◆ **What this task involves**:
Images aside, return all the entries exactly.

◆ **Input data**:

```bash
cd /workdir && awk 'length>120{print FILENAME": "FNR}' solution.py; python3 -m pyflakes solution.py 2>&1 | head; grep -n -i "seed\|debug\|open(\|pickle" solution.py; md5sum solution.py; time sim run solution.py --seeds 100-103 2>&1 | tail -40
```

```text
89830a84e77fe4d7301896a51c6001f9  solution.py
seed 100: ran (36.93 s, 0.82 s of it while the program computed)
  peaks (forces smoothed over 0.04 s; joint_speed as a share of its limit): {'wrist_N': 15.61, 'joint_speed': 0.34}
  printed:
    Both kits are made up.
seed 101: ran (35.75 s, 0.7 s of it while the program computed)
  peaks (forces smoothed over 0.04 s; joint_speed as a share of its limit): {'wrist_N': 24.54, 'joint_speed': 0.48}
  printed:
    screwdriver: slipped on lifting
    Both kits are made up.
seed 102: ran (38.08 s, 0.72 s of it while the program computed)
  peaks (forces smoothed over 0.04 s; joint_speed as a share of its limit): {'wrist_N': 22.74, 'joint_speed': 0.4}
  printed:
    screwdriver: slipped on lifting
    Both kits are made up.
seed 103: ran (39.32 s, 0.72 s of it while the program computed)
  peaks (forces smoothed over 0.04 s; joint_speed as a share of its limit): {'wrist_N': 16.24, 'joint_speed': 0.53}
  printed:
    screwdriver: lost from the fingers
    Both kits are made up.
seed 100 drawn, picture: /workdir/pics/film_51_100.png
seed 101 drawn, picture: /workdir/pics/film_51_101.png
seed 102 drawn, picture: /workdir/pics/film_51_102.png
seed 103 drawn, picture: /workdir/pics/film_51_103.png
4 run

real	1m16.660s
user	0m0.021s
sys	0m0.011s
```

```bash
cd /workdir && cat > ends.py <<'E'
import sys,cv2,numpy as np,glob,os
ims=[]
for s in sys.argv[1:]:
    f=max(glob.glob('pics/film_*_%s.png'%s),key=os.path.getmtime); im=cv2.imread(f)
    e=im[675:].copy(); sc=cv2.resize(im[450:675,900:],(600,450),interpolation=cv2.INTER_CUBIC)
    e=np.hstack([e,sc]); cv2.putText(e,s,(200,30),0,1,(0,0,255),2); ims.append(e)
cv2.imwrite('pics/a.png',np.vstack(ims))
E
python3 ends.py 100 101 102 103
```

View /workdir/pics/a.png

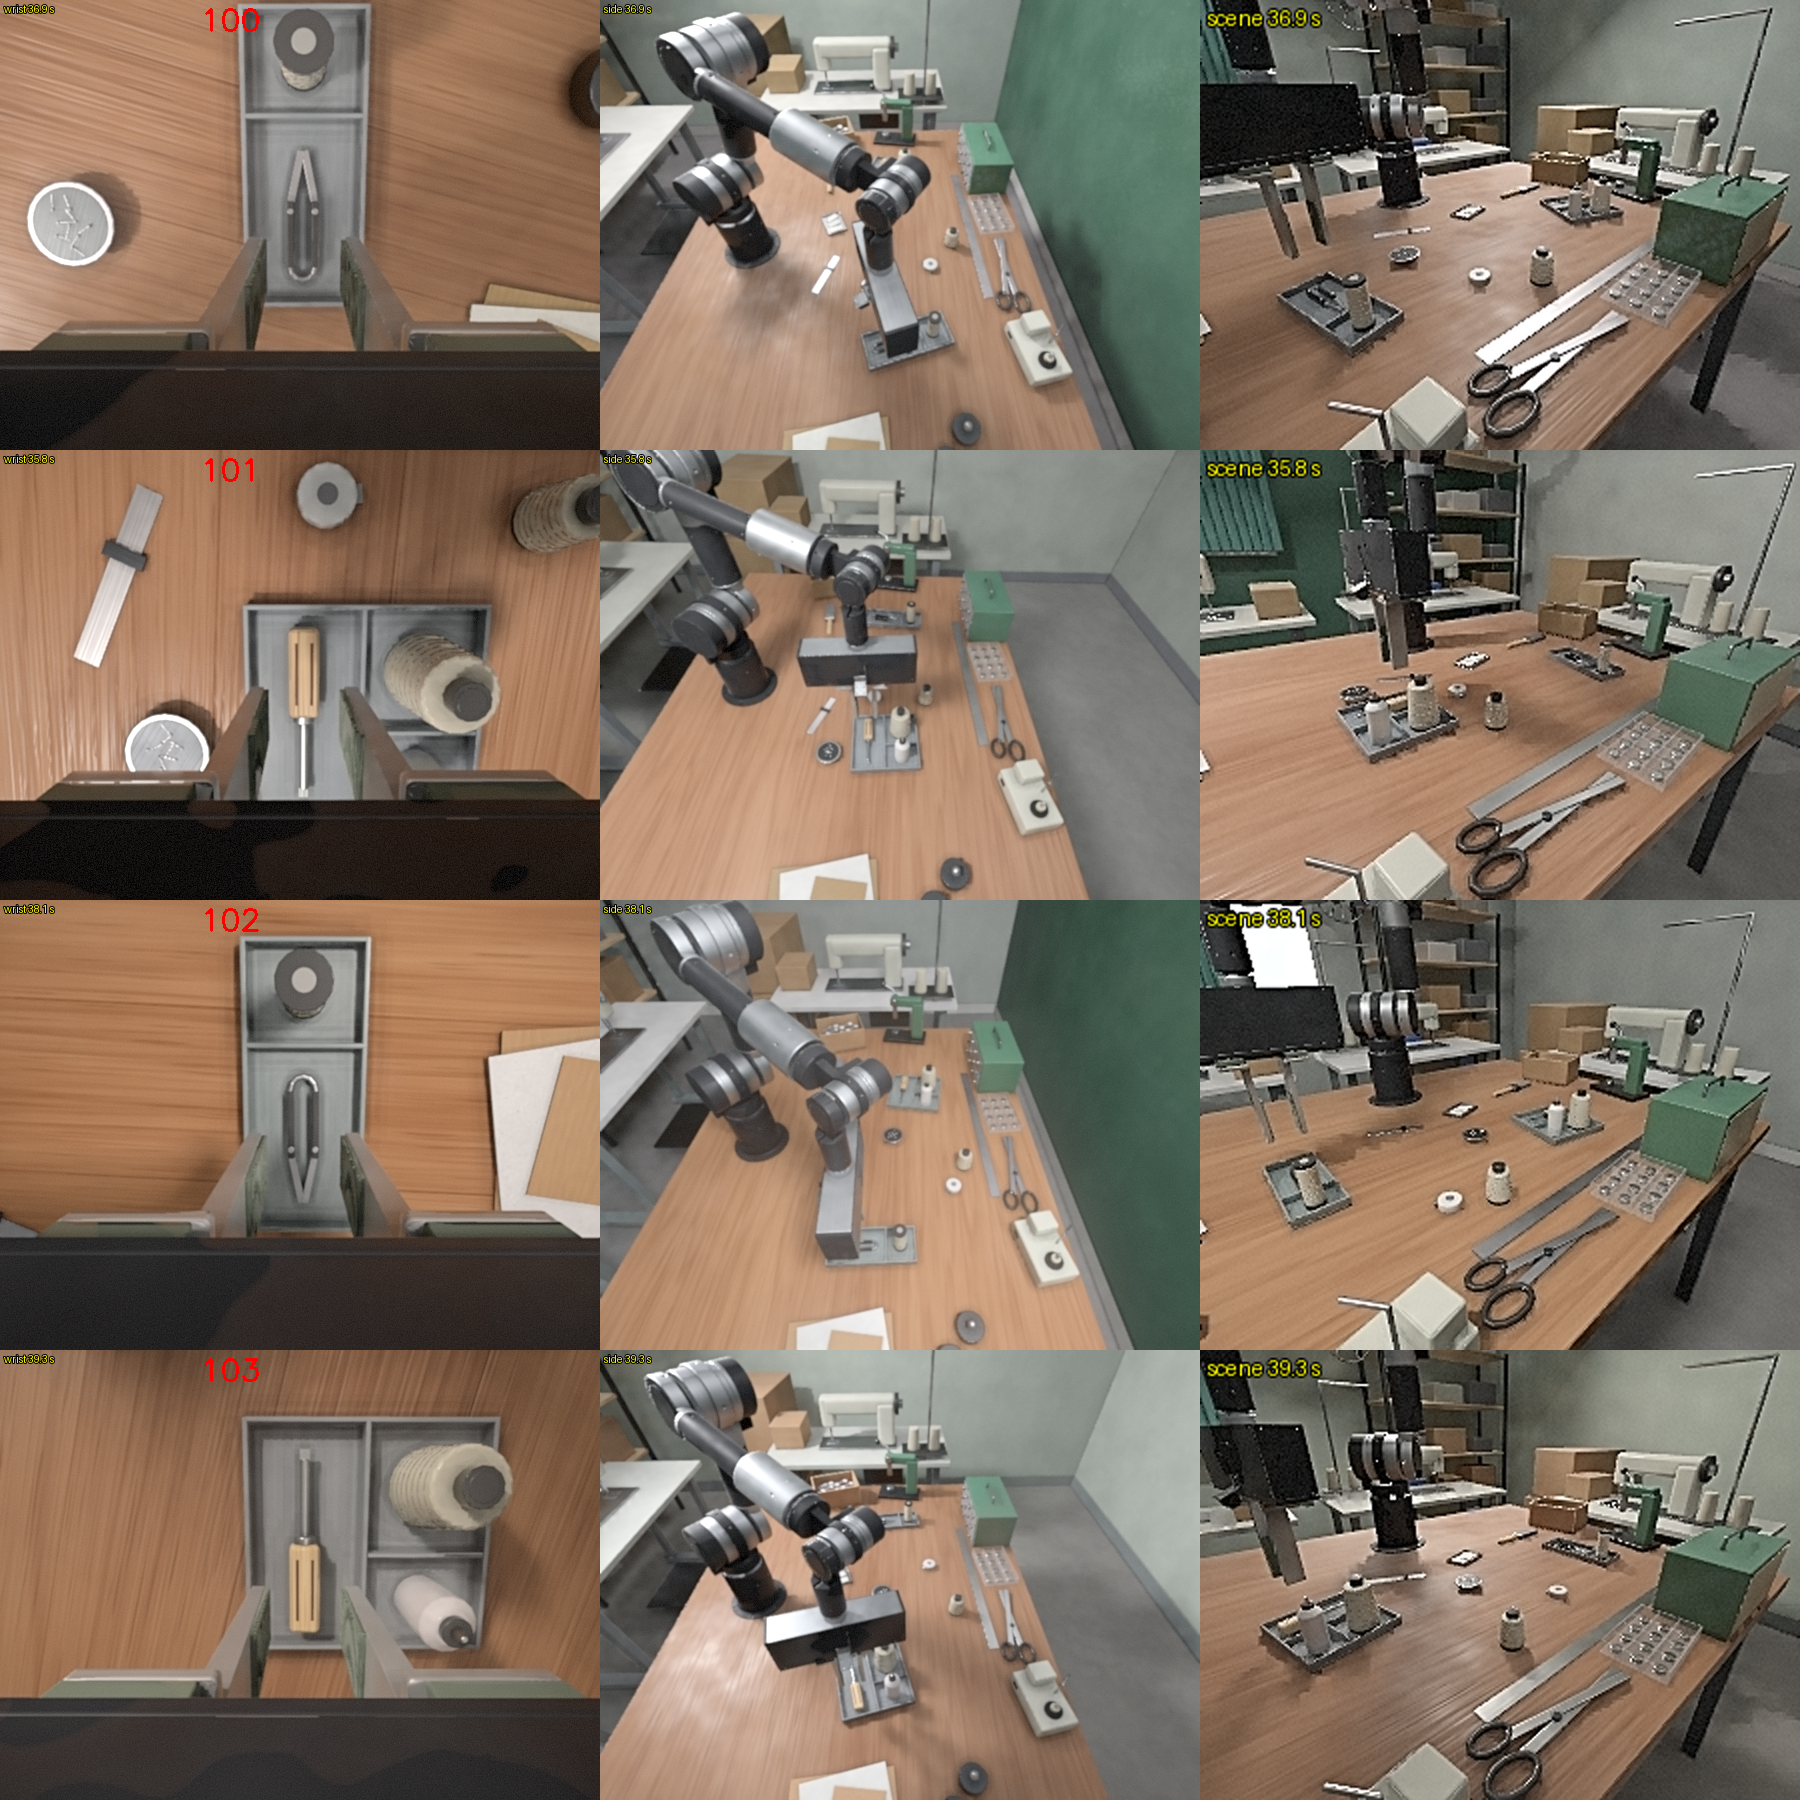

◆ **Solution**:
```bash
cd /workdir && awk 'length>120{print FILENAME": "FNR}' solution.py; python3 -m pyflakes solution.py 2>&1 | head; grep -n -i "seed\|debug\|open(\|pickle" solution.py; md5sum solution.py; time sim run solution.py --seeds 100-103 2>&1 | tail -40
```

```text
89830a84e77fe4d7301896a51c6001f9  solution.py
seed 100: ran (36.93 s, 0.82 s of it while the program computed)
  peaks (forces smoothed over 0.04 s; joint_speed as a share of its limit): {'wrist_N': 15.61, 'joint_speed': 0.34}
  printed:
    Both kits are made up.
seed 101: ran (35.75 s, 0.7 s of it while the program computed)
  peaks (forces smoothed over 0.04 s; joint_speed as a share of its limit): {'wrist_N': 24.54, 'joint_speed': 0.48}
  printed:
    screwdriver: slipped on lifting
    Both kits are made up.
seed 102: ran (38.08 s, 0.72 s of it while the program computed)
  peaks (forces smoothed over 0.04 s; joint_speed as a share of its limit): {'wrist_N': 22.74, 'joint_speed': 0.4}
  printed:
    screwdriver: slipped on lifting
    Both kits are made up.
seed 103: ran (39.32 s, 0.72 s of it while the program computed)
  peaks (forces smoothed over 0.04 s; joint_speed as a share of its limit): {'wrist_N': 16.24, 'joint_speed': 0.53}
  printed:
    screwdriver: lost from the fingers
    Both kits are made up.
seed 100 drawn, picture: /workdir/pics/film_51_100.png
seed 101 drawn, picture: /workdir/pics/film_51_101.png
seed 102 drawn, picture: /workdir/pics/film_51_102.png
seed 103 drawn, picture: /workdir/pics/film_51_103.png
4 run

real	1m16.660s
user	0m0.021s
sys	0m0.011s
```

```bash
cd /workdir && cat > ends.py <<'E'
import sys,cv2,numpy as np,glob,os
ims=[]
for s in sys.argv[1:]:
    f=max(glob.glob('pics/film_*_%s.png'%s),key=os.path.getmtime); im=cv2.imread(f)
    e=im[675:].copy(); sc=cv2.resize(im[450:675,900:],(600,450),interpolation=cv2.INTER_CUBIC)
    e=np.hstack([e,sc]); cv2.putText(e,s,(200,30),0,1,(0,0,255),2); ims.append(e)
cv2.imwrite('pics/a.png',np.vstack(ims))
E
python3 ends.py 100 101 102 103
```

View /workdir/pics/a.png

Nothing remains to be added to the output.